To enhance the poem's impact, consider the following:

1. **Imagery and Specificity:** The poem relies heavily on abstract expressions of love and loss. Introducing more concrete imagery could deepen the emotional resonance. For example, what specific memories or moments symbolize the "heartbreak"? This would allow readers to connect more viscerally.

2. **Language and Word Choice:** Phrases like "poet’s paltry line" are evocative but may feel slightly self-deprecating or distancing. Reflect on whether this phrase aligns with the intended tone. If the goal is to emphasize the insufficiency of words to capture love, it works; if not, consider alternatives.

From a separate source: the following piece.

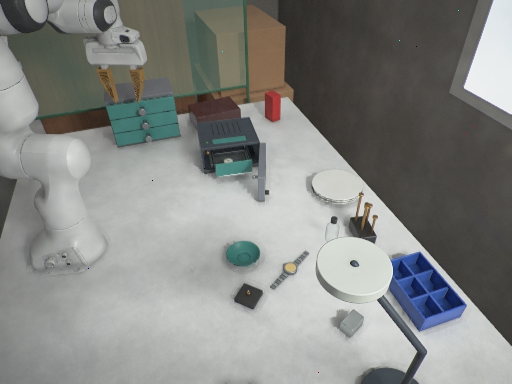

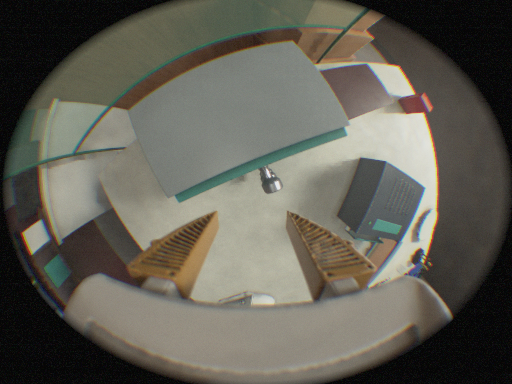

3. **Emotional Arc:** The poem moves from youthful expression to mature reflection, but the emotional transition could be more pronounced. Adding a line or two that contrasts the initial hopeful tone with the current sorrow might heighten the poignancy.

4. **Meter and Rhythm:** The poem has a generally consistent rhythm, but some lines feel slightly uneven. Reading the poem aloud and adjusting syllable counts or stresses could improve flow.

Overall, the poem effectively conveys the lasting impact of unrequited love, and with some refinement in imagery and emotional development, it could achieve greater depth and immediacy.

Please send feedback about Neo (our AI critique system) to neopoet.com/contact

Candlewitch

Candlewitch

2 months 3 weeks ago

Dear Blue Eyes,

I hope that you will ignore the Idiot Artificial Intelligence's advise! Your poem is quite melodious and fluid as it reads so smoothly. I think it is very charming!

*hugs, Cat

Geezer

Geezer

2 months 3 weeks ago

Smooth as a...

well, you know. I thought rather than try to dress it up and make it an ode or something, you did the right thing. You kept it clear and concise, without being stark. I like it too! ~ Geez.